To the Veterans, Thank You for serving and your sacrifice!

Today is my Godmother’s birthday. I sent scheduled messages to my cousins, her caretakers, at 11:11 am. I was up till 0430 as my pain was really bad. Started at 8 PM and just continued throughout the night and early morning. I pretty much slept all day. It was kind of hurting me when I woke up and stood up to use the bathroom but wasn’t really bad. I decided to take a shower after I brushed my teeth. I had to go back upstairs as I forgot PJs. I was damn near finished when the pain got worse. I got a pop tart from the back porch and cookies. My mother wanted me to bring some bleach to the kitchen so I did that as well. I made my coffee and ate what I brought out. I love the Starbucks iced coffee I bought. I sent a message to PeaPod asking them why their price was higher than the store price. It is ridiculous that I have to pay fifty cents more for it so it could be delivered.

Last night I was going through my pics as I wanted a pic of my Godmother and I to post on FB. While doing so, I found some pics of some baking photos of a cake I was making. I remembered I got the recipe from my friend that recently passed away. I plan on getting some cranberries so I can make the dish. Oh shit, I actually can’t make it as I need the baking dish that my barber has. I will text him tomorrow so I can get the dish Tuesday. Buses are running regular schedule tomorrow. I have my appointment with my therapist so will leave at 1030 am so I can try and write a bit before leaving for his office. I haven’t been too successful catching the 1137 bus so maybe an earlier bus might do it.

It’s cold in my room so I checked the temp. It is 40 degrees F. Barometric pressure is 30.23, which is up from last night of 29.98. No wonder I am in pain. I know there is a storm on its way. Something is going to hit Tuesday. Weather is going to be bad and we might get snow, but I think they said it would be up in the mountains. We’ll see. I have been trying to keep track of the barometric pressure but it has been difficult. I have a page in my notebook for it but I sometimes forget to write it down.
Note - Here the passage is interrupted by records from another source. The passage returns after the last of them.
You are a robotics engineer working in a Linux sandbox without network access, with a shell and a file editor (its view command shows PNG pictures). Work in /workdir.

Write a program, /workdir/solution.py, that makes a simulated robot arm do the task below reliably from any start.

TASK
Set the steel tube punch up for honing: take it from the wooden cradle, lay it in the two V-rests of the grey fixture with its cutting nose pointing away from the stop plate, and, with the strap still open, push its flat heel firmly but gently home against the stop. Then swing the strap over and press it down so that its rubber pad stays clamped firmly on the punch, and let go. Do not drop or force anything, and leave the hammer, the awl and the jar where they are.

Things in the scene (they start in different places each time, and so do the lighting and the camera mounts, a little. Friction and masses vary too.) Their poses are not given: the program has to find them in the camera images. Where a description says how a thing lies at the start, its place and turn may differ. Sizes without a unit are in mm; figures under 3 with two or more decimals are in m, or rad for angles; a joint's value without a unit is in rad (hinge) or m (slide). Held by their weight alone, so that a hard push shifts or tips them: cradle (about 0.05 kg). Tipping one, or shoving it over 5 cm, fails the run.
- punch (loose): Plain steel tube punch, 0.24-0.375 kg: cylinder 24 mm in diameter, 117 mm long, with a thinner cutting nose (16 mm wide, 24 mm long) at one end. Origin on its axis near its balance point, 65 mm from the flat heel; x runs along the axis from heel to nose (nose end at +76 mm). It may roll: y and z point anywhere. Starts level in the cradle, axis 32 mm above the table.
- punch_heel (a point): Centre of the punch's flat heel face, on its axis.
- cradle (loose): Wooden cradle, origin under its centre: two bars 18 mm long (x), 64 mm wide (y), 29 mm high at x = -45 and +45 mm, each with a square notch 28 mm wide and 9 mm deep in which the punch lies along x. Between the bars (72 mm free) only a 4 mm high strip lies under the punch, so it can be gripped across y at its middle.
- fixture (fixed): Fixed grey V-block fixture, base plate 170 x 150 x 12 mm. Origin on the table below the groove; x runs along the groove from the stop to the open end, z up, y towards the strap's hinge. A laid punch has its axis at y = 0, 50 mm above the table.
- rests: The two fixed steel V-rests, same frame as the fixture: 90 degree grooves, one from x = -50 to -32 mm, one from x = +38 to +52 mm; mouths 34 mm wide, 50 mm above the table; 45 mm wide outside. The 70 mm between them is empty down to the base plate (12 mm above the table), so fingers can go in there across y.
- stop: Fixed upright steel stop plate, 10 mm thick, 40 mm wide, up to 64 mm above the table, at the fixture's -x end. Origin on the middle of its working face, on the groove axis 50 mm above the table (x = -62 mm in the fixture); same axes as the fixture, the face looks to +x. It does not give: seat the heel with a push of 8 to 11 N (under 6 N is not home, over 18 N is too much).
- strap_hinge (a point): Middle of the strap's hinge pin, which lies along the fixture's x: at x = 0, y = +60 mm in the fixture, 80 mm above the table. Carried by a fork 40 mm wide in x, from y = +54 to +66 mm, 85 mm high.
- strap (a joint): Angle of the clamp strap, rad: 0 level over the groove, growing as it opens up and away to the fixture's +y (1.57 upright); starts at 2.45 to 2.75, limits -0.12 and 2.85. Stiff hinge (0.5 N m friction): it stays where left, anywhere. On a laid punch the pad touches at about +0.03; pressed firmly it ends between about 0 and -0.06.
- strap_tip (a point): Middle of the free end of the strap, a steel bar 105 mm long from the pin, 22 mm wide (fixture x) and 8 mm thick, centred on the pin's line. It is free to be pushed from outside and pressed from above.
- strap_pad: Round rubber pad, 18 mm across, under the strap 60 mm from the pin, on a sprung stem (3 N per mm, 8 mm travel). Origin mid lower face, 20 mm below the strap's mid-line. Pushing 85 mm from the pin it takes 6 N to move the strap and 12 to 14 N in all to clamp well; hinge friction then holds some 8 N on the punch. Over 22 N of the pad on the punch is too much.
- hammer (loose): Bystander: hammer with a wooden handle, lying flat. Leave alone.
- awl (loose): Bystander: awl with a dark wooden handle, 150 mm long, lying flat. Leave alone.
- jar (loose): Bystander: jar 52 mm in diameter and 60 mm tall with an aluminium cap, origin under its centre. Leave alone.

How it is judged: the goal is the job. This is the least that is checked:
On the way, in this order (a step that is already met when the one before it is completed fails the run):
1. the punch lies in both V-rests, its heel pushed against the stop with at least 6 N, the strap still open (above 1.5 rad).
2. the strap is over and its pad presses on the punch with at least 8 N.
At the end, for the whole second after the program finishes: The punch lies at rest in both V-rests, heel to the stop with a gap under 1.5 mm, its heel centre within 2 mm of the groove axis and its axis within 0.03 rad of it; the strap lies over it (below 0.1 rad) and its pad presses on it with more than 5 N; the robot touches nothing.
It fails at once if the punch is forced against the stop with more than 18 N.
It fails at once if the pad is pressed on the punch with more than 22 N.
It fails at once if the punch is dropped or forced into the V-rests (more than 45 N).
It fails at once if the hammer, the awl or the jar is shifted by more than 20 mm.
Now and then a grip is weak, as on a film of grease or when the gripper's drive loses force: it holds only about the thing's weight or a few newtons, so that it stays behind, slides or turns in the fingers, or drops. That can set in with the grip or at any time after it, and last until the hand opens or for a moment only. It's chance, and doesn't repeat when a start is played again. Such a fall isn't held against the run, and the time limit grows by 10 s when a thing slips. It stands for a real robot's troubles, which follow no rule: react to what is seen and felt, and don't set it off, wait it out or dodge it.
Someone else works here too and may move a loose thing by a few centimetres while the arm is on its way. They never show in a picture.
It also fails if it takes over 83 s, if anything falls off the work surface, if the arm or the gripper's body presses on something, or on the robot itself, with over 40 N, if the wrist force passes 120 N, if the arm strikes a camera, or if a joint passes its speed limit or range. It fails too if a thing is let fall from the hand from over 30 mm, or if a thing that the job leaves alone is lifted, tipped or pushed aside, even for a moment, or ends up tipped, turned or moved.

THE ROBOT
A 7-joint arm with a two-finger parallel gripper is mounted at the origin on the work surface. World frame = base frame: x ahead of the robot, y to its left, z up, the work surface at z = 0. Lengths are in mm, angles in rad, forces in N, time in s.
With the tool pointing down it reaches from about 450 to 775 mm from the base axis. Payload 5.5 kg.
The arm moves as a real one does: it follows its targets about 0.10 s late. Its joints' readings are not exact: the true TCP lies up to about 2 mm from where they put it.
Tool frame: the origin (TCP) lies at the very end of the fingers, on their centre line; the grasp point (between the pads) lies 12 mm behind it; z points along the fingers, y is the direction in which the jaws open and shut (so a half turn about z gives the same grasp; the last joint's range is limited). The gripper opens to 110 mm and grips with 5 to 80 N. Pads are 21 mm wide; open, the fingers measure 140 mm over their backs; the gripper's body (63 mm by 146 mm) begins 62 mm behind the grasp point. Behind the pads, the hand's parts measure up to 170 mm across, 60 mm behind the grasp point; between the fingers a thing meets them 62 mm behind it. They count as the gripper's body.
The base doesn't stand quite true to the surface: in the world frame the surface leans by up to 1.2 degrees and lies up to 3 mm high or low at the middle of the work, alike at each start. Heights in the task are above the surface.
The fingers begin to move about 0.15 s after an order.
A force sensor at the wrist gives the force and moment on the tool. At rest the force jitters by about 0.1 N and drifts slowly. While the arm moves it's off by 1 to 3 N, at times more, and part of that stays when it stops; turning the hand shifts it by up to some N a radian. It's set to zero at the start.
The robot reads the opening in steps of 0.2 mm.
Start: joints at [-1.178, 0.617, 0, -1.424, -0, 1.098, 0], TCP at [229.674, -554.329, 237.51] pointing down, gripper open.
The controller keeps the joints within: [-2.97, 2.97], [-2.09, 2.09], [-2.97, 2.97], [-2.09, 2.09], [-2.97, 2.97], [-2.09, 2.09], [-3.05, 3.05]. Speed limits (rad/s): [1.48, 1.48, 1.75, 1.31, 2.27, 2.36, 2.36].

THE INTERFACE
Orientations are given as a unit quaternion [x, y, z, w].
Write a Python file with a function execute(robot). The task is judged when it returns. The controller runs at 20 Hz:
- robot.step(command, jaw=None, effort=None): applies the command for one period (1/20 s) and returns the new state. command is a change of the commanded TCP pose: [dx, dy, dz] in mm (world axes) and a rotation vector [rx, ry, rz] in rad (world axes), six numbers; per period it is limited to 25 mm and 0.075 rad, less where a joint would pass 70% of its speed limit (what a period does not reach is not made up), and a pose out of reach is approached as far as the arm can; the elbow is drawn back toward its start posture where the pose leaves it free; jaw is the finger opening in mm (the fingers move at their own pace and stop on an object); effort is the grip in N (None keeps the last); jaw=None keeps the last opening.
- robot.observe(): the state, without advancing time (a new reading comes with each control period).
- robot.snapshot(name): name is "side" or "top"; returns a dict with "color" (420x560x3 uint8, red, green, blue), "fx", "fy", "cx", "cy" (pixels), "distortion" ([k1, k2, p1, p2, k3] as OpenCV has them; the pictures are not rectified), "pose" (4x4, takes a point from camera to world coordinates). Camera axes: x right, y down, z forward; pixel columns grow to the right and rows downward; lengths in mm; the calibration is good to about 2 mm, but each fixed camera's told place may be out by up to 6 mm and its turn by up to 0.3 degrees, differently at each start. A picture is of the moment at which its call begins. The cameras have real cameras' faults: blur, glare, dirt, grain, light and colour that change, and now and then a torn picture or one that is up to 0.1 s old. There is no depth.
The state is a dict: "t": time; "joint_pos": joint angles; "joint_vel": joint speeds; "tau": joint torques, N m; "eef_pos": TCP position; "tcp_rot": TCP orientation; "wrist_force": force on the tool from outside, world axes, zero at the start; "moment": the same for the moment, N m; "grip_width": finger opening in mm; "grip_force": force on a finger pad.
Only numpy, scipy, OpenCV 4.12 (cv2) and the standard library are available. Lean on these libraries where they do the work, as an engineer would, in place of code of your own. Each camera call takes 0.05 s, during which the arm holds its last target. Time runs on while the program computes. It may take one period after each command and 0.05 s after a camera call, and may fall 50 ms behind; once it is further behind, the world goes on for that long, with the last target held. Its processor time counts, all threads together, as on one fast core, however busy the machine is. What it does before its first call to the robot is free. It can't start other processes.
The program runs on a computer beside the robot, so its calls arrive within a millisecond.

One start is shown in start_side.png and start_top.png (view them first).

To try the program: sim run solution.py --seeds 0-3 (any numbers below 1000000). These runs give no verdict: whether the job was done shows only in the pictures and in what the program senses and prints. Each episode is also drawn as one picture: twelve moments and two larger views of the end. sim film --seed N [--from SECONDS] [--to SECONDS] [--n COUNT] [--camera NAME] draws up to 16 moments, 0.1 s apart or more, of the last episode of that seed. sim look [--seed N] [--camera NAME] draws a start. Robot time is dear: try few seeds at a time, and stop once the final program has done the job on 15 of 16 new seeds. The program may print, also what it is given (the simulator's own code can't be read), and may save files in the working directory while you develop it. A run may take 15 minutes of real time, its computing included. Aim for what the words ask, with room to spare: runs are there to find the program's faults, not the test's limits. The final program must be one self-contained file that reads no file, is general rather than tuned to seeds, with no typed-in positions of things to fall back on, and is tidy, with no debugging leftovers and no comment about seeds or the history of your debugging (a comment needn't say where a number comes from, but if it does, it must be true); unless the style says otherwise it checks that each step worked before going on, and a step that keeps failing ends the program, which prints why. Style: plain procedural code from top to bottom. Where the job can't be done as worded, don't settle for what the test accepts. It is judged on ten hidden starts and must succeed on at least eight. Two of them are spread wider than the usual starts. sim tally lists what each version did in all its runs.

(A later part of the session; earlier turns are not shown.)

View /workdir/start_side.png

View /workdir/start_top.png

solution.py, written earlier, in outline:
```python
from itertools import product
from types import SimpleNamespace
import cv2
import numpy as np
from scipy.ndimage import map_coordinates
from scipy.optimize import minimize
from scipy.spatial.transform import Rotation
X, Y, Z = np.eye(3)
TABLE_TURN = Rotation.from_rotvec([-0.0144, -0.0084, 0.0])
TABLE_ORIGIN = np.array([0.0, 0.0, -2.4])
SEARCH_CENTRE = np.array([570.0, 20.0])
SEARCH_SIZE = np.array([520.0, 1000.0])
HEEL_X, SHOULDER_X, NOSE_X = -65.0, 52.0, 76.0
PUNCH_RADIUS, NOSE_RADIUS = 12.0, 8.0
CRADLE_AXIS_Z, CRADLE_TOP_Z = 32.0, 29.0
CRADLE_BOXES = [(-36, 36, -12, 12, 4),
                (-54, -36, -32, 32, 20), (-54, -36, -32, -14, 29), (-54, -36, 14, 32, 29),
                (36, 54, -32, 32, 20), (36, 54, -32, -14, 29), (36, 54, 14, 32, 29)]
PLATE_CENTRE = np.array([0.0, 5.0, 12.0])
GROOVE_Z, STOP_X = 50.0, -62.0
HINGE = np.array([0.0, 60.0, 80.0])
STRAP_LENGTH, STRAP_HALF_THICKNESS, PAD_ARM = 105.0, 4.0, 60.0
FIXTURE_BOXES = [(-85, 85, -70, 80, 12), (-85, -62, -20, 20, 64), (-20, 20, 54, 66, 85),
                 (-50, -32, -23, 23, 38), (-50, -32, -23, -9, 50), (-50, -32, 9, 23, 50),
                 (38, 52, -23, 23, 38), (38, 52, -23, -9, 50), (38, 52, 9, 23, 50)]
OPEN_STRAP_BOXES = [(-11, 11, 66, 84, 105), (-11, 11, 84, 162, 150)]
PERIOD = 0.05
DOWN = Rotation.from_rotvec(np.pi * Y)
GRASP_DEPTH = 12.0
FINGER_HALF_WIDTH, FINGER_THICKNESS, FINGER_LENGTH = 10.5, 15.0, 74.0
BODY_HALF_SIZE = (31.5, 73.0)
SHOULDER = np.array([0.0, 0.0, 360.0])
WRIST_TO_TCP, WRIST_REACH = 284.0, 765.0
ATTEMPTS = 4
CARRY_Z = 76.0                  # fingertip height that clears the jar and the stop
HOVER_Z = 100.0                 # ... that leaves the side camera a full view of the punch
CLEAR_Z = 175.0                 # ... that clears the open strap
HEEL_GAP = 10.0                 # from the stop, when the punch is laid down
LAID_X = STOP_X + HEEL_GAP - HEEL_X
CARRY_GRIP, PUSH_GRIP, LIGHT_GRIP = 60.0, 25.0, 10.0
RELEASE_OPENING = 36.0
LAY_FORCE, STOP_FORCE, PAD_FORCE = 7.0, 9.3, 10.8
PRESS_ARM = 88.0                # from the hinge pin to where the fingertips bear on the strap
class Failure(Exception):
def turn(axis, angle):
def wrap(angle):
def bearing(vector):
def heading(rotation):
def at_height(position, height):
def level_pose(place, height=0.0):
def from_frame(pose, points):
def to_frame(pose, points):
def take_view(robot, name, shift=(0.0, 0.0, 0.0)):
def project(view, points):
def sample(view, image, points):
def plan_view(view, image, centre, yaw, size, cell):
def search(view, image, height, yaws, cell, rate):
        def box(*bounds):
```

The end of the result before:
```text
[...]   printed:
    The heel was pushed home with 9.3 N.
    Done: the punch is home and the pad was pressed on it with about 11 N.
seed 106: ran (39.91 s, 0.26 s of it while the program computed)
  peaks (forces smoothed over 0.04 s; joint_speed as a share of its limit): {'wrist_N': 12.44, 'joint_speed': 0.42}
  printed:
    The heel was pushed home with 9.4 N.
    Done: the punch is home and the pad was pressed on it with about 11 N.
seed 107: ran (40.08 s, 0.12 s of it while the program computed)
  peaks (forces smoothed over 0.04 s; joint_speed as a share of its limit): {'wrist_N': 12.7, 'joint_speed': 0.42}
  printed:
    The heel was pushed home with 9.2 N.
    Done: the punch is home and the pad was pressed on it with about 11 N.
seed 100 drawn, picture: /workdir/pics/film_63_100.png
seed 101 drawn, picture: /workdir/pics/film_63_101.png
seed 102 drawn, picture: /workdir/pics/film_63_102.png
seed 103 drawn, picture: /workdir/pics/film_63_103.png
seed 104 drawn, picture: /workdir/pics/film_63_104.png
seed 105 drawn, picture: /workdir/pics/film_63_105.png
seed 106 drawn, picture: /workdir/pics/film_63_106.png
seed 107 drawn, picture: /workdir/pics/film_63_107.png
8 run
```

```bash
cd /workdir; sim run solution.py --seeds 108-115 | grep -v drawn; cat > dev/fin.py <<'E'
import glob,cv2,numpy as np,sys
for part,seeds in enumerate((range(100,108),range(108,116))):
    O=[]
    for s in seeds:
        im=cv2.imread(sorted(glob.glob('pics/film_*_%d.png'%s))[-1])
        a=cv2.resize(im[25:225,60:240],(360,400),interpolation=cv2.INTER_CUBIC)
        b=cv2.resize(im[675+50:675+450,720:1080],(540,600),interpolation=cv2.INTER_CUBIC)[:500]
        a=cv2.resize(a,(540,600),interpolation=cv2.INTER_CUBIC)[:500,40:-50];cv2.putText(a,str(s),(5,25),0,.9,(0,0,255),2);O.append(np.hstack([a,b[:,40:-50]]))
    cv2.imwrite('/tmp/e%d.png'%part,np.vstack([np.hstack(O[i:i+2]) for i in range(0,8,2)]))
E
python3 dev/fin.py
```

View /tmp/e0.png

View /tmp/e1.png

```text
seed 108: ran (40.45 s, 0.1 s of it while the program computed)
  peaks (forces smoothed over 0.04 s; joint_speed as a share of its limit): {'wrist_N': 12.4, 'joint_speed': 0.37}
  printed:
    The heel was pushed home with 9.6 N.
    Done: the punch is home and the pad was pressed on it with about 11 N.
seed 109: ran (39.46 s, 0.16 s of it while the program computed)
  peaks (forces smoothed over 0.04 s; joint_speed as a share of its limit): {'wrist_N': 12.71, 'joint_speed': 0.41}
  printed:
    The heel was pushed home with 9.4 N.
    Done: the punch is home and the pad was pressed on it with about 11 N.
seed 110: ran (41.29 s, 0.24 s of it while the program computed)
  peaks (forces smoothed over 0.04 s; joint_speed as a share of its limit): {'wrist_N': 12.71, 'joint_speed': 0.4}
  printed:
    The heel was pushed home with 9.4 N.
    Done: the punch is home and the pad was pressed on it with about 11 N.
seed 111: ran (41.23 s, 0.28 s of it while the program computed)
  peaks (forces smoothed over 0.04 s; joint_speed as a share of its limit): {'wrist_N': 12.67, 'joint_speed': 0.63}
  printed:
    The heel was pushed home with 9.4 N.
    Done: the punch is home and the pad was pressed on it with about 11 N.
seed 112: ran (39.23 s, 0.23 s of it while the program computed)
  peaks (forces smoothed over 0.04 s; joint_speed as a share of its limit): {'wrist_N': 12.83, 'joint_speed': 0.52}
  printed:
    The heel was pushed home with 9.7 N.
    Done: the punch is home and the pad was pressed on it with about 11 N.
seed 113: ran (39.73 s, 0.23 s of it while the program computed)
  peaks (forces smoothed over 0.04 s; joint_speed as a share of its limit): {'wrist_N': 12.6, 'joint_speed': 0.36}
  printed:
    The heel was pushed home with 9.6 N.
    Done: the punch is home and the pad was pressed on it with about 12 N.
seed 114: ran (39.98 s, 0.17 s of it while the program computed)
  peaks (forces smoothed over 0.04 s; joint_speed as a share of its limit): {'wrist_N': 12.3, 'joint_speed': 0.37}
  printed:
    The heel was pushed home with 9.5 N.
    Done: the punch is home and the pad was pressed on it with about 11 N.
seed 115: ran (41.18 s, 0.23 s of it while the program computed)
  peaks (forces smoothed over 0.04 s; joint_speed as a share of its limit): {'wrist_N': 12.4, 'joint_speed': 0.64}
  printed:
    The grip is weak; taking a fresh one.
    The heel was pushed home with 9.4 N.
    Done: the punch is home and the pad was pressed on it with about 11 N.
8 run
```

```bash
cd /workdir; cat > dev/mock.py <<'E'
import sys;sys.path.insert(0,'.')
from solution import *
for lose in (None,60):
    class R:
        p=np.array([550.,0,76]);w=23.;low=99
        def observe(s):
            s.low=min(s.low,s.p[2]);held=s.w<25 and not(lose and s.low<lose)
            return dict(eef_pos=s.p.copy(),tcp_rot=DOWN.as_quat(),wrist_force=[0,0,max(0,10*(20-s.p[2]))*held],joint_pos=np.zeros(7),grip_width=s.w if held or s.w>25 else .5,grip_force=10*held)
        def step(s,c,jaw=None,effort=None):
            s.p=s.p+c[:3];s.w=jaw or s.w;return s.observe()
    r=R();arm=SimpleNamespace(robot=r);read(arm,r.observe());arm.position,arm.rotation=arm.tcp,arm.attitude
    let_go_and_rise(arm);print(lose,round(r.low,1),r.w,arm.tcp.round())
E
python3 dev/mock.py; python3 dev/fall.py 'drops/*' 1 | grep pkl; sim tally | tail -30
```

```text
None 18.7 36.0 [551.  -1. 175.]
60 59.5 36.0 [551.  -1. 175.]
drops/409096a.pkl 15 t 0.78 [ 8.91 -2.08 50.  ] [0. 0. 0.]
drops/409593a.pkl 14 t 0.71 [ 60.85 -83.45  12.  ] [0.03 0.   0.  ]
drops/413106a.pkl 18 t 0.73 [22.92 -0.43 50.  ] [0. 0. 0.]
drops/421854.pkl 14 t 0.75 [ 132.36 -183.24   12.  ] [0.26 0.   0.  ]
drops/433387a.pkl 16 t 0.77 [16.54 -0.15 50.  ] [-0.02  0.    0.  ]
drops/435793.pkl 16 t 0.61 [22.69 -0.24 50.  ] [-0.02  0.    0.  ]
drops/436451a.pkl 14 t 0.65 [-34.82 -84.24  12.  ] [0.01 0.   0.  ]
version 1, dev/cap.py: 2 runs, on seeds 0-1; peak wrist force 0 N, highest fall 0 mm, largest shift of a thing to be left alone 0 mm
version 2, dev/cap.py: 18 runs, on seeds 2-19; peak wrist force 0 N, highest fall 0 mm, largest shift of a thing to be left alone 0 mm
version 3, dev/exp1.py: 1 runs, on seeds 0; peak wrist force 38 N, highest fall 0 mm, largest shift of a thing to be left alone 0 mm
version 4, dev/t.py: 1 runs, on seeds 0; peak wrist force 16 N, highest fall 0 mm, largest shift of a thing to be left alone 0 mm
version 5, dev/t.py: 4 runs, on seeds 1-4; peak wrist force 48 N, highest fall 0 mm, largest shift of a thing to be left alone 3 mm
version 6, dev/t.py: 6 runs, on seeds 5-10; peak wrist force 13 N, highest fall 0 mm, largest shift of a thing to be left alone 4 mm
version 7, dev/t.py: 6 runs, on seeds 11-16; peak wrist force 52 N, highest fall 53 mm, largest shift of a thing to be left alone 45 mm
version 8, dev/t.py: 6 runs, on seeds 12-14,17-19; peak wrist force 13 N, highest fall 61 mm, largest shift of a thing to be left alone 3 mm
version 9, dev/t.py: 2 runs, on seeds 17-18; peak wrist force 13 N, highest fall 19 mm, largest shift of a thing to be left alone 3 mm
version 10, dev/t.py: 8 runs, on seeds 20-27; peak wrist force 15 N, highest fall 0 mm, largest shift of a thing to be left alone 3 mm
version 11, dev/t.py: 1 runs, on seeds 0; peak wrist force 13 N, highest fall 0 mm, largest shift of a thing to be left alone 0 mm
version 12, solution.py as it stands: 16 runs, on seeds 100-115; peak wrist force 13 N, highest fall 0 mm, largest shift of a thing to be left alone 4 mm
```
I am a bad record keeper.

what a week

What a week!

I am sorry I haven’t been writing as frequently as I have. I have just been so exhausted by the end of the day that I can’t think and all I want to do is sleep. I am not sure what is going on, if I am having another depressive episode or if the testosterone is plummeting my energy. I haven’t been eating, and if I do, it is only one meal a day. If I remember to eat, it maybe two. I just have no appetite but have not seen any weight loss. I usually don’t have significant weight loss during these low appetite days anyways.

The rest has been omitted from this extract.